Faith
To improve our image of Christ a little more we will need some virtues. For the next few weeks we will see what virtues we need. The first of them is faith.
The Catholic Church in some parts of France in the eighteenth century was not very popular because some of her teachings were misunderstood. One of these teachings was the Rosary. Here are my beads. How many Hail Mary’s are there? Fifty. No. Fifty-three. You forgot the three at the beginning. How many Our Father’s? Six. Yes.
This is a story about a brave boy and his Rosary. In a military school in France, a non-Catholic cadet found a pair of beads on the ground. “Oho,” he said, “some Catholic must have dropped them. I’ll have some fun with these.” He hung them up on the branch of a tree and began to make a speech. “Look, friends, what I have found. Doubtless some weakling must have lost his pretty beads. I wonder who he is.” Everyone started to laugh. But suddenly they stopped laughing, as a young cadet named Jacques stepped out of the crowd. He drew his sword and lifted the beads from the branch of the tree with its point. “Thank you,” he said, “they are mine and I hated to lose them. But if anyone thinks I’m a weakling, I wish they would say so before I put my sword back in its sheath.” No one said a word. In fact, they all looked sheepish. A voice from the edge of the crowd spoke up, “Good boy! Let me shake your hand.” The group parted and the general stepped through. He said, “I admire bravery wherever I see it. It takes a brave man to face the ridicule of his friends.”
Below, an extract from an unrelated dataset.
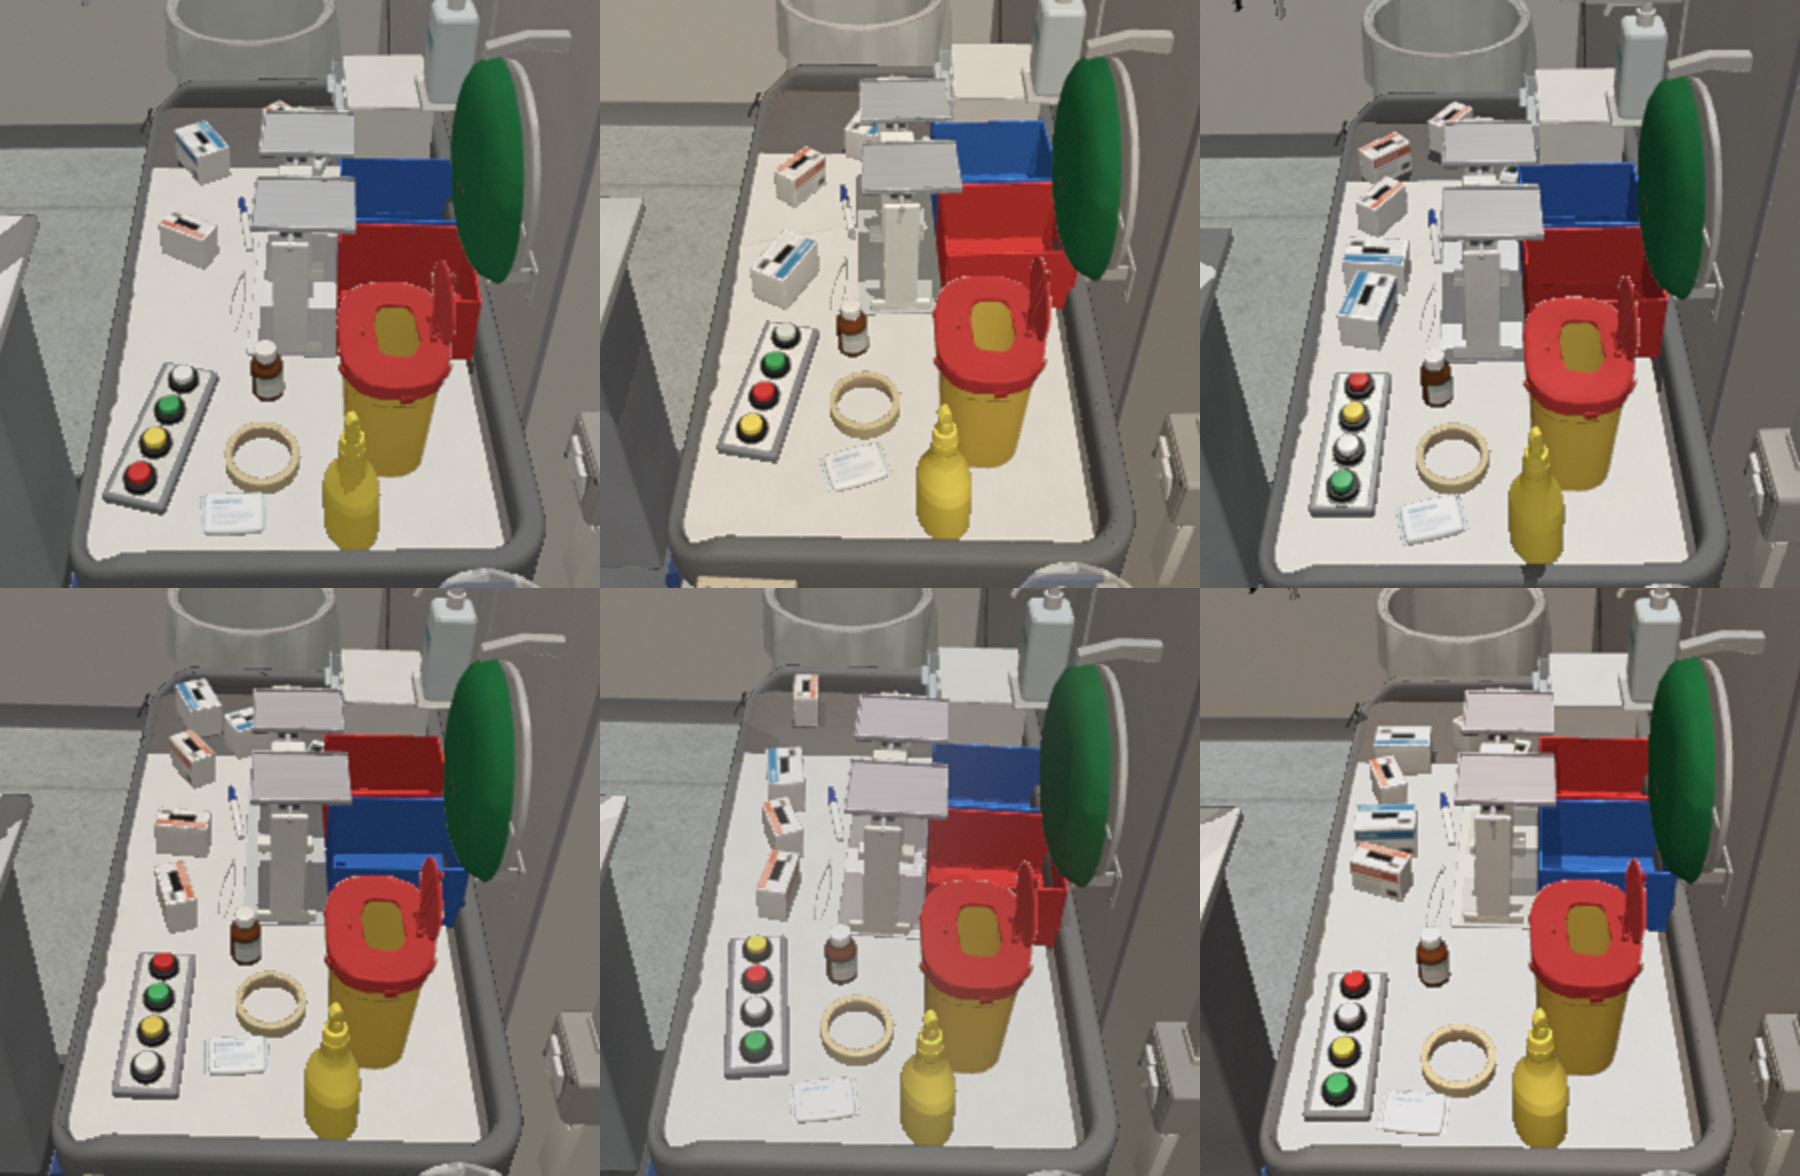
What is the lesson? Some children are ashamed of their religion and would be afraid to face the criticism of their friends as did brave Jacques. This sometimes happens when it comes to a case of eating meat on Friday, of keeping Lent, or wearing a medal, even of going to church. That is not the Catholic way of acting. You need not fear criticism when you stand in the truth. Faith is a divine virtue by which we firmly believe the truths which God has revealed. If God has revealed these truths, why on earth should we be ashamed of them—or of any one of them.
If you are a weak-kneed Catholic, these words of Christ will give you something to think over. “He that shall deny Me before men, I will also deny him before My Father who is in heaven.” Put yourselves in the position of Jacques in the story. How would you have acted? Would you have claimed your beads publicly or not? If you think that you would not have acted bravely, then make up your minds that next time you will be brave. People will admire you more for it. You can be sure of that. Here is a practical case. Suppose you are away on your holidays and you are staying with some people who are not Catholics. At night before you to bed you say to yourself, “If I kneel down by the bed and say my prayers the might laugh at me, so I’ll just skip them and jump into bed.” There is your test. How would you act? Remember brave Jacques. Have faith. By all means kneel down and say your prayers. Very few people will dare to laugh at you. “Every one that shall confess Me, I will also confess him before My Father who is in heaven.” Now I want you all to kneel down and recite after me the words of the act of Faith.
O my God! I firmly believe that Thou art one God in three divine persons, the Father, the Son, and the Holy Ghost; I believe that Thy divine Son became man and died for ours sins, and that He will come to judge the living and the dead. I believe all these truths which the Holy Catholic Church teaches, because Thou hast revealed them, who canst neither deceive nor be deceived. Amen.